Question

graph the image of square jklm after a dilation with a scale factor of $\frac{1}{5}$ centered at the origin.

Explanation:

Step1: Recall dilation rule

For a dilation centered at the origin with scale - factor $k=\frac{1}{5}$, if a point $(x,y)$ is dilated, the new point $(x',y')$ has coordinates $x' = kx$ and $y'=ky$.

Step2: Assume coordinates of square vertices

Let's assume the vertices of square $JKLM$ have coordinates $J(x_1,y_1)$, $K(x_2,y_2)$, $L(x_3,y_3)$, $M(x_4,y_4)$. For example, if $J(- 10,-10)$, $K(10,-10)$, $L(10,10)$, $M(-10,10)$.

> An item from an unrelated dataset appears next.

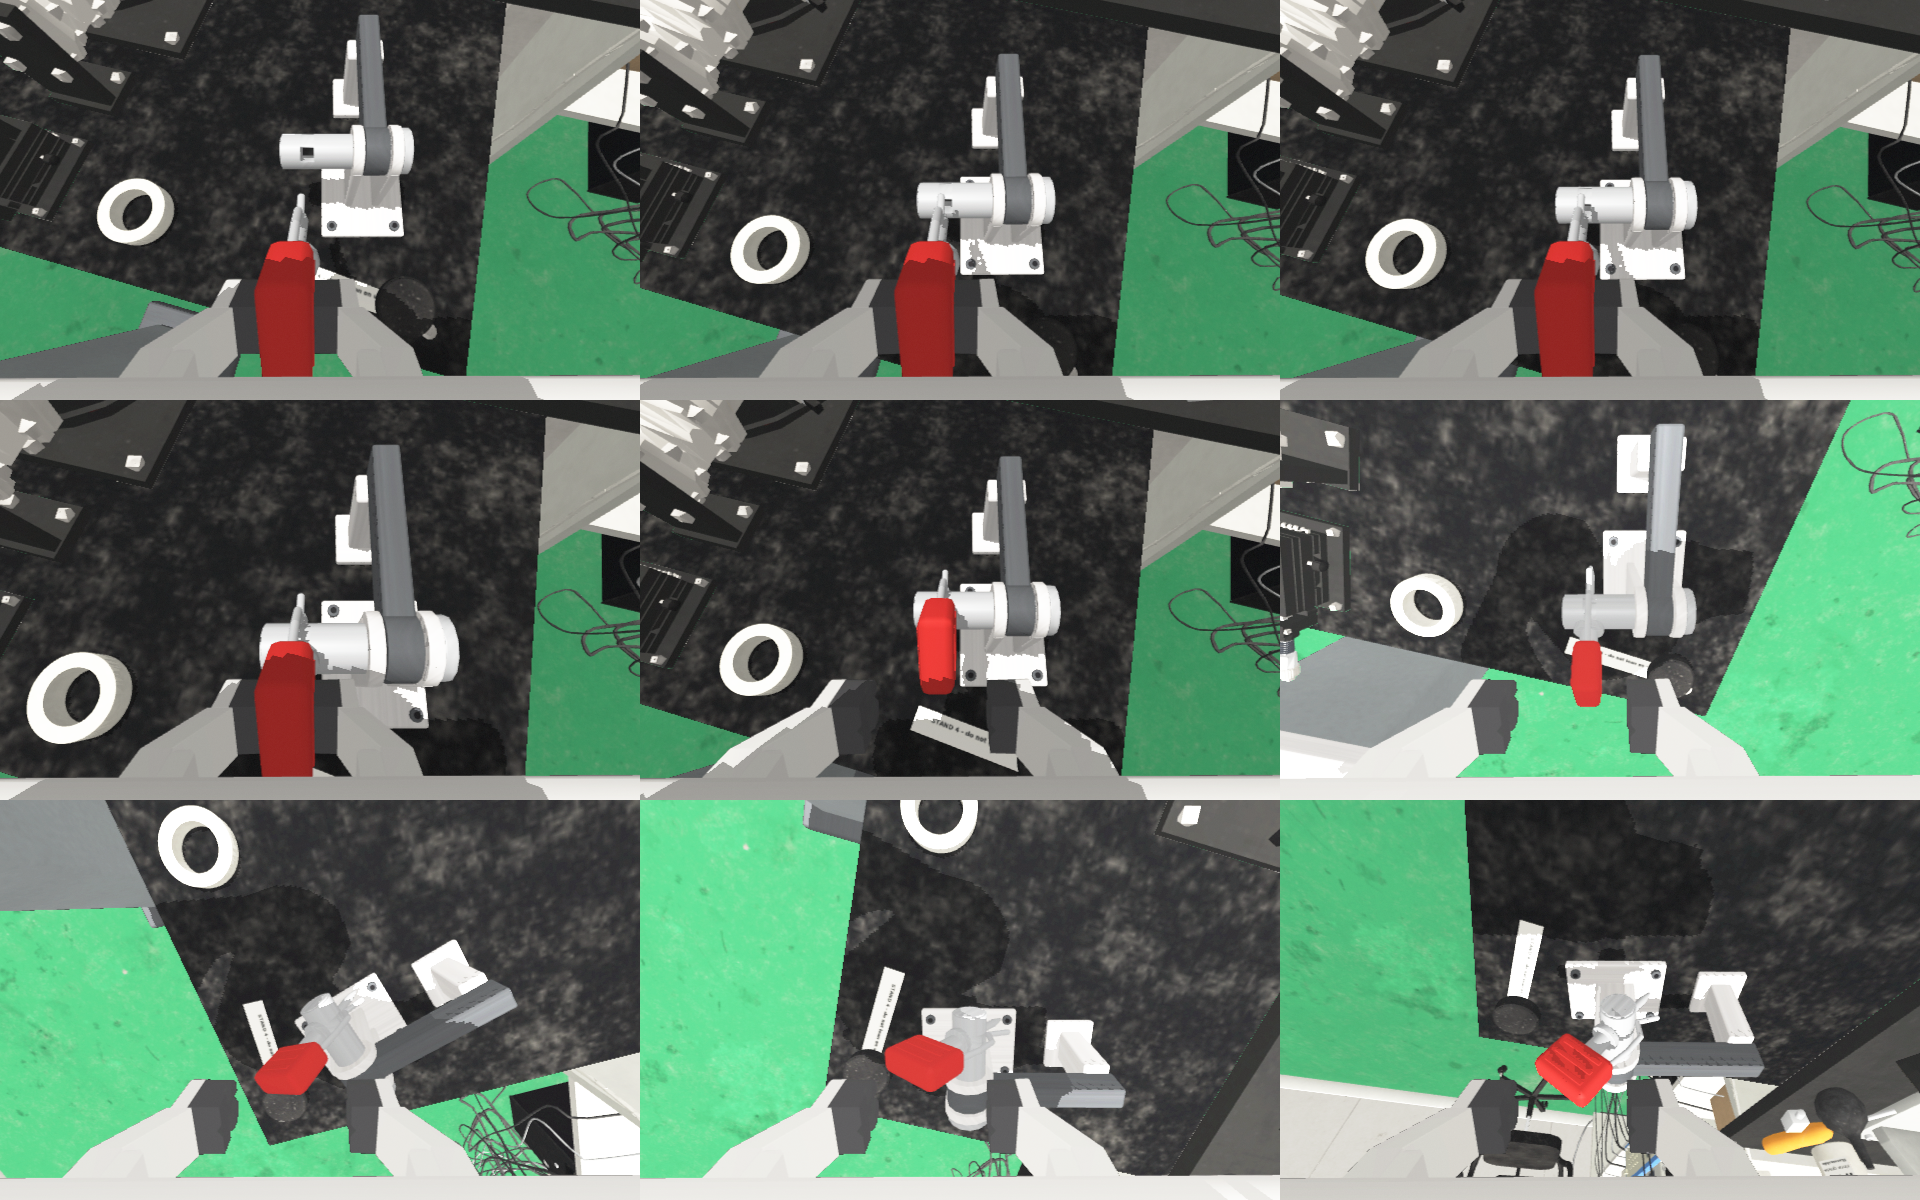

Step3: Calculate new coordinates

For point $J(-10,-10)$:
$x_J'=\frac{1}{5}\times(-10)= - 2$
$y_J'=\frac{1}{5}\times(-10)=-2$
For point $K(10,-10)$:
$x_K'=\frac{1}{5}\times10 = 2$
$y_K'=\frac{1}{5}\times(-10)=-2$
For point $L(10,10)$:
$x_L'=\frac{1}{5}\times10 = 2$
$y_L'=\frac{1}{5}\times10 = 2$
For point $M(-10,10)$:
$x_M'=\frac{1}{5}\times(-10)=-2$
$y_M'=\frac{1}{5}\times10 = 2$

Step4: Graph new square

Plot the new points $J'(-2,-2)$, $K'(2,-2)$, $L'(2,2)$, $M'(-2,2)$ and connect them to form the dilated square.

Answer:

Graph the square with vertices $(-2,-2)$, $(2,-2)$, $(2,2)$, $(-2,2)$.